The cons of XenServer
While users say they're satisfied with XenServer, it's unlikely to stage a takeover of their shops anytime soon. For one thing, management tends to lean in favor of the market leader. "I prefer XenServer because it's easy to get into -- it's more of an open system," said Koelewyn. "But we'll probably keep VMware -- upper-level management feels much more comfortable with it."

I prefer XenServer because it's ... more of an open system

 

Ryan Koelewyn, IT network analyst
California public sector

Users also say they want Citrix to continue developing XenServer's memory management.

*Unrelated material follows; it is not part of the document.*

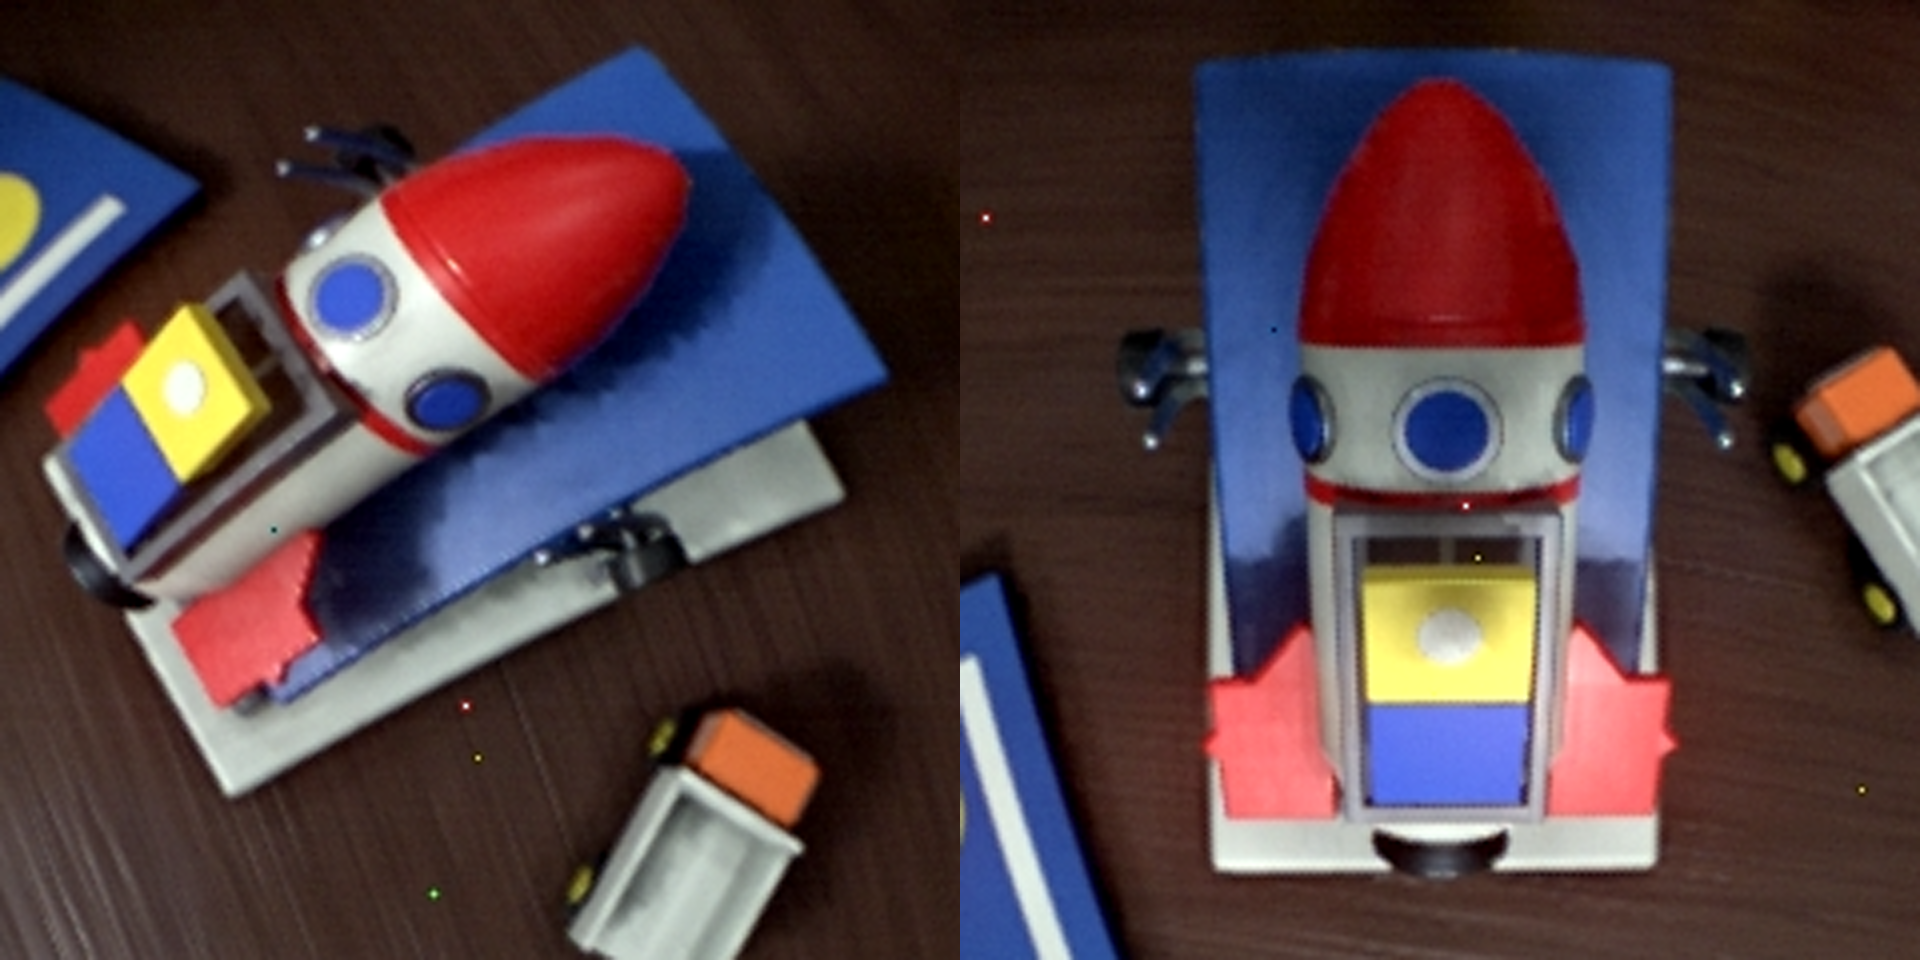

Today, the Citrix approach to memory management, called dynamic memory control, increases the number of virtual machines (VMs) on a given host by compressing the memory pages used by existing VMs. It's not quite the same as VMware's memory overcommitment, which essentially allows memory to be "thin provisioned" so guests behave as though they have more memory available than they do in reality. VMware also has transparent page sharing, which "single instances" memory pages, and with vSphere 4.1 added memory compression similar to XenServer's.

VMware-style memory overcommit is the one big feature XenServer is missing, according to Robert McNutt, a lead Citrix specialist at Northeast Georgia Health System Inc in Gainesville. "They've added a measure of memory management recently, but it's something VMware has been doing for years."

Like Hyper-V users, XenServer shops say more advanced integration with hardware and ISV partners is needed. For example, McNutt's primary storage array, an EMC Corp. Symmetrix DMX-4, is not on the hardware compatibility list for Citrix's StorageLink program, which allows management of storage arrays through the virtual server interface.

New Hanover Regional Medical Center's Hibler added that plans to expand his XenServer deployment will be contingent on support from his clinical application vendors, many of which have just begun to support virtualization and typically do so only on VMware.